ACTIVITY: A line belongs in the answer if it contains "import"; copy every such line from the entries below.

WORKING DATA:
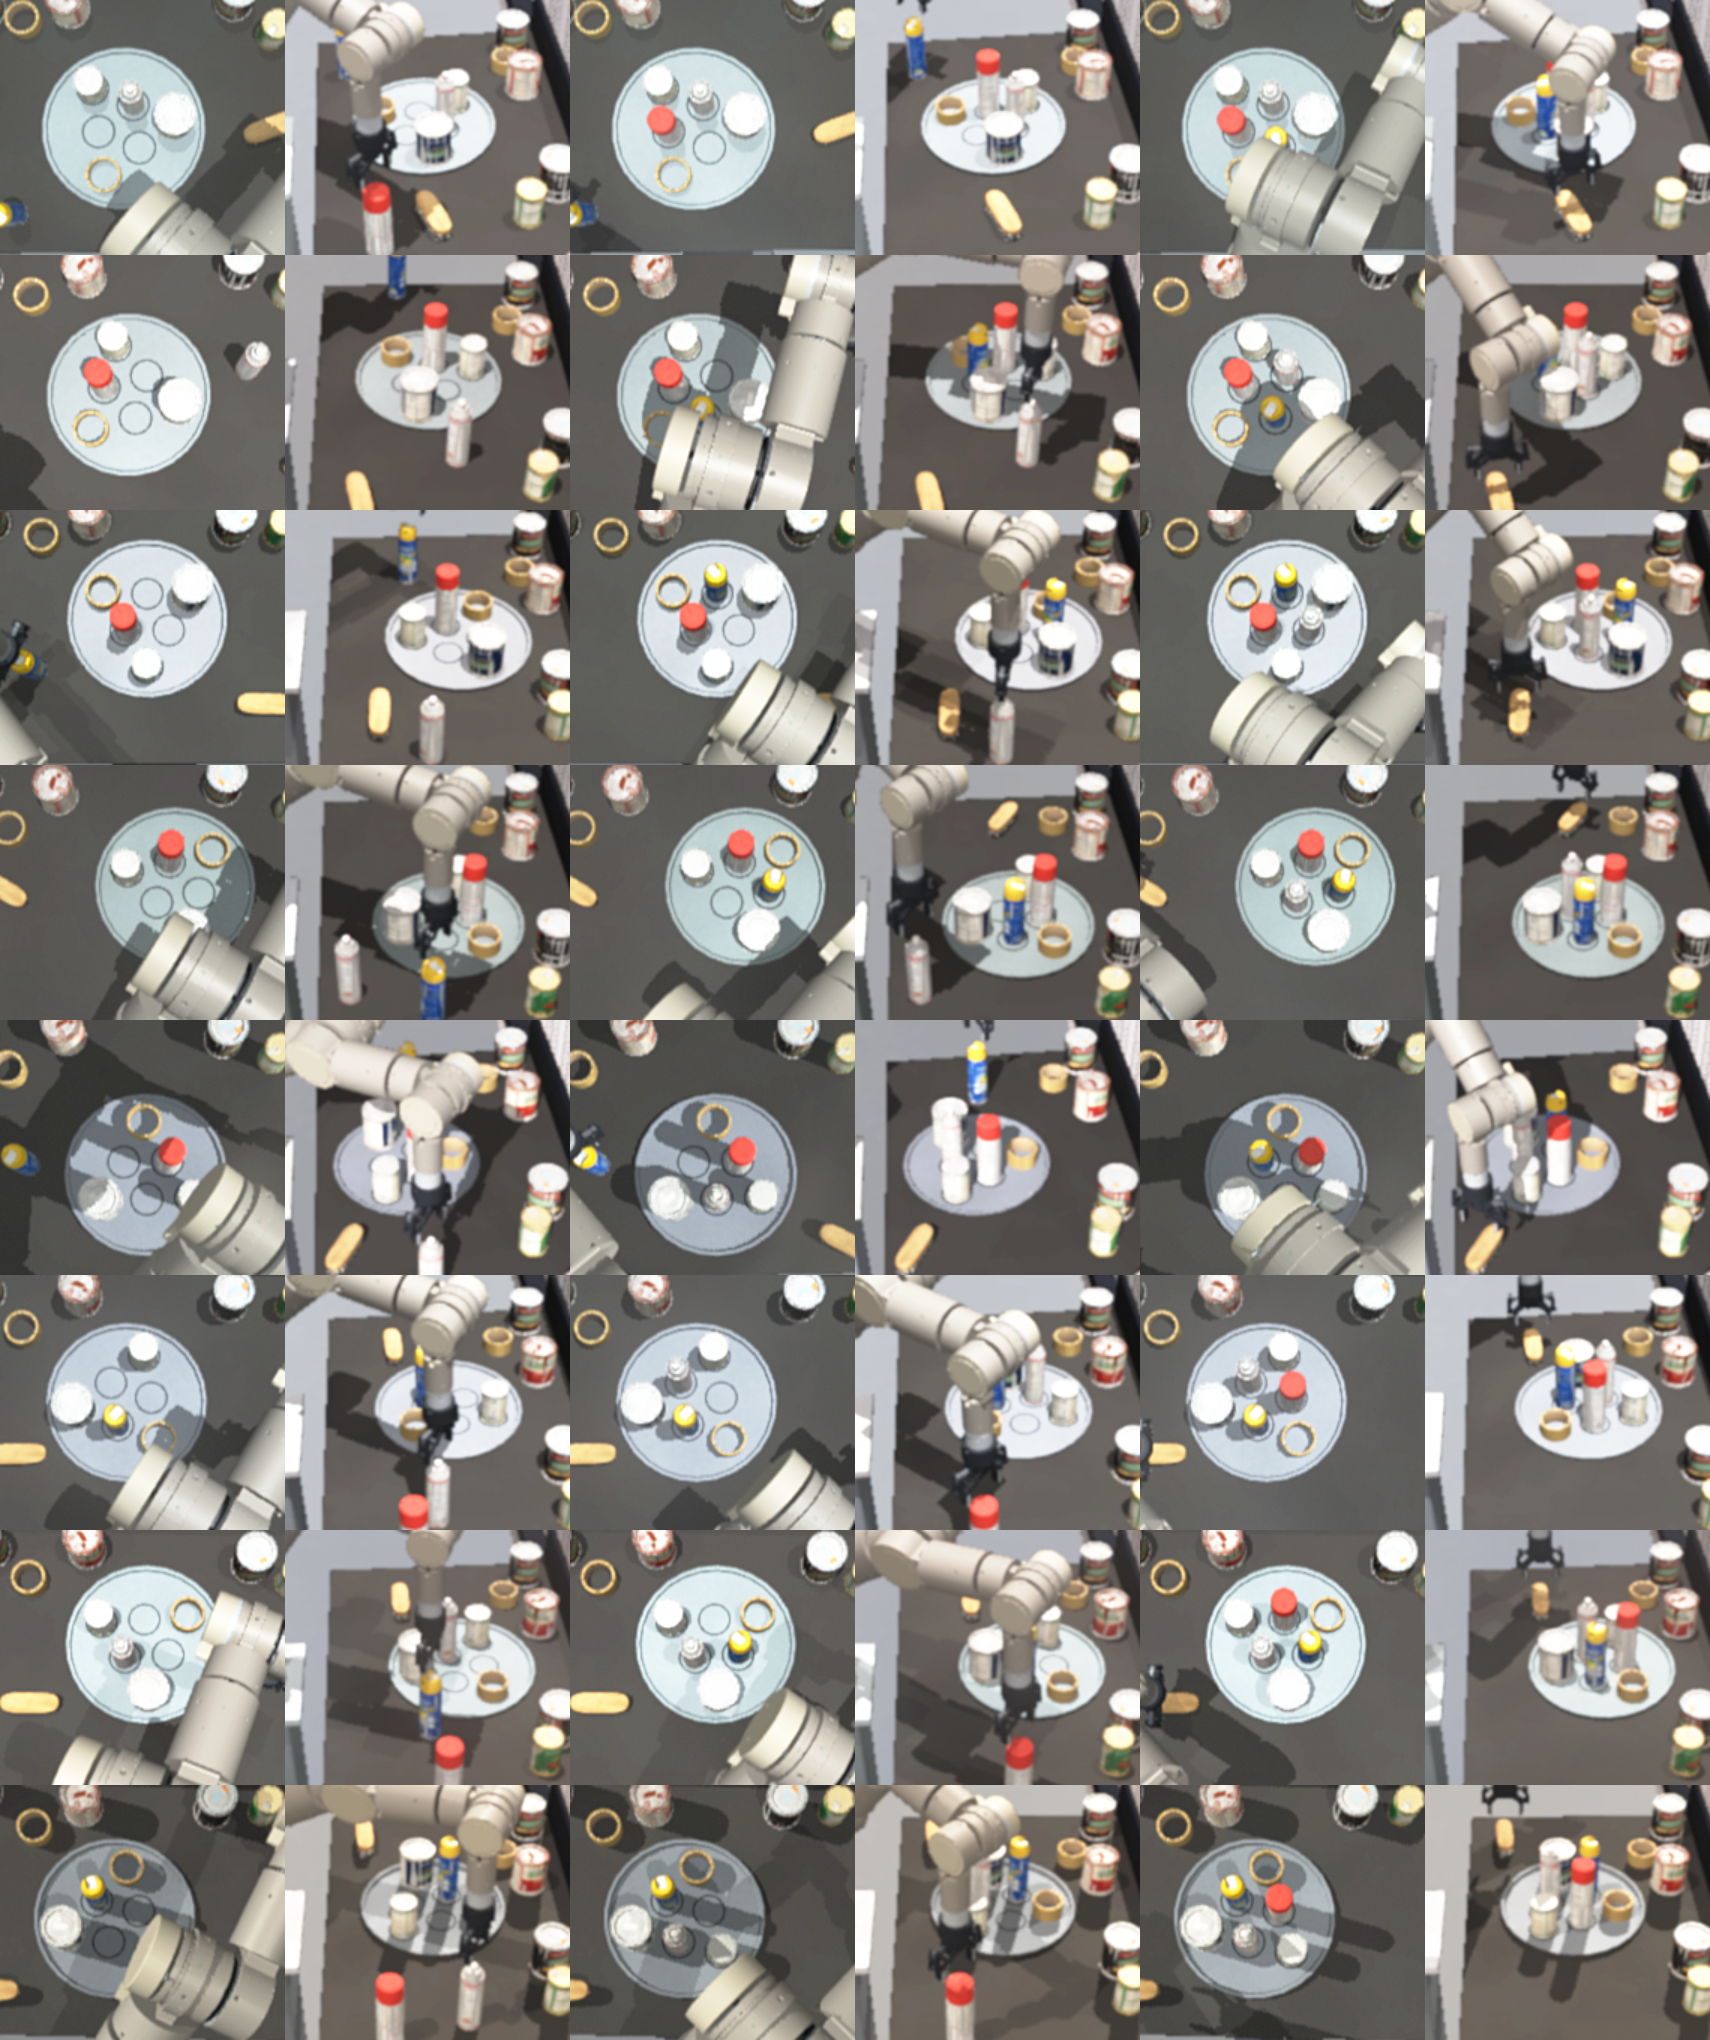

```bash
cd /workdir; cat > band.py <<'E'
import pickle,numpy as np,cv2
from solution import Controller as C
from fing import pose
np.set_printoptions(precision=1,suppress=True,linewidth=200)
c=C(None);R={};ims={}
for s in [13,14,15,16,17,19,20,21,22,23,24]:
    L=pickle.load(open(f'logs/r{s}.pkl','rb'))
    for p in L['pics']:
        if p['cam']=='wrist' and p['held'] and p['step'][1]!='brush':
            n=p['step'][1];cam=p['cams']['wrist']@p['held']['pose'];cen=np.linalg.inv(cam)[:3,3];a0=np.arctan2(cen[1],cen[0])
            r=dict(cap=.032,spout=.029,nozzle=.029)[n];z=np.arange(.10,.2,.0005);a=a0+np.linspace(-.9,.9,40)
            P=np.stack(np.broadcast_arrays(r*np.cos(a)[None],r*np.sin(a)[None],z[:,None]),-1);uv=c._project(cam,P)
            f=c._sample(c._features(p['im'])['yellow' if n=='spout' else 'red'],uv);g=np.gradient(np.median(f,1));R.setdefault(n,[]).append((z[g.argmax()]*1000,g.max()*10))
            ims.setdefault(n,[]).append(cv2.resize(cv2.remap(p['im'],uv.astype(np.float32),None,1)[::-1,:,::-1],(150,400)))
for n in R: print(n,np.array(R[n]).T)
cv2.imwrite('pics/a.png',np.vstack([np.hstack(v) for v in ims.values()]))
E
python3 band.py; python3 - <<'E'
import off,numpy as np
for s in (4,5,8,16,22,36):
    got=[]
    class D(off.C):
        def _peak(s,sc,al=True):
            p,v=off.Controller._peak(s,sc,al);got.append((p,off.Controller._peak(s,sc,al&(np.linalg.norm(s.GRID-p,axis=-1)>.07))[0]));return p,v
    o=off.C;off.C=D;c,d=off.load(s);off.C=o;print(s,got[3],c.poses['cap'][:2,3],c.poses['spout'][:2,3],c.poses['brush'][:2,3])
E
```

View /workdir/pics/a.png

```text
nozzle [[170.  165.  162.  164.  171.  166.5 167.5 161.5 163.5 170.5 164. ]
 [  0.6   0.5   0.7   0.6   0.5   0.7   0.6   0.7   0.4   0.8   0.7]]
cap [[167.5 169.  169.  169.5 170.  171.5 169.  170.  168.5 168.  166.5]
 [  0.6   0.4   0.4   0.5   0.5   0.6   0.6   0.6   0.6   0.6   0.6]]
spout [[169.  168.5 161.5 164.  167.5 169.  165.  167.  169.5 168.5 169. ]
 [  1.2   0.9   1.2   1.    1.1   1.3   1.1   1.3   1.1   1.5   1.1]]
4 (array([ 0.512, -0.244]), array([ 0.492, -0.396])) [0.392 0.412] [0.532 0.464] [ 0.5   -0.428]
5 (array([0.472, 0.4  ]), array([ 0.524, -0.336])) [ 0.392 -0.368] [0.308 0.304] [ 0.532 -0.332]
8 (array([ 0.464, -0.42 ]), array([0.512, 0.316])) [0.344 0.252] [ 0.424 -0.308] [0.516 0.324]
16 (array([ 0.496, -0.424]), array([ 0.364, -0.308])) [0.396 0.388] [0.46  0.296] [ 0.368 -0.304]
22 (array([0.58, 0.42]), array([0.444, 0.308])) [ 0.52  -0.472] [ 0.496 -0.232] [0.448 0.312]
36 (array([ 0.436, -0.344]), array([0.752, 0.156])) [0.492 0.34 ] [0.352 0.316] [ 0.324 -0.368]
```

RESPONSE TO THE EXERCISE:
import pickle,numpy as np,cv2
from solution import Controller as C
from fing import pose
import off,numpy as np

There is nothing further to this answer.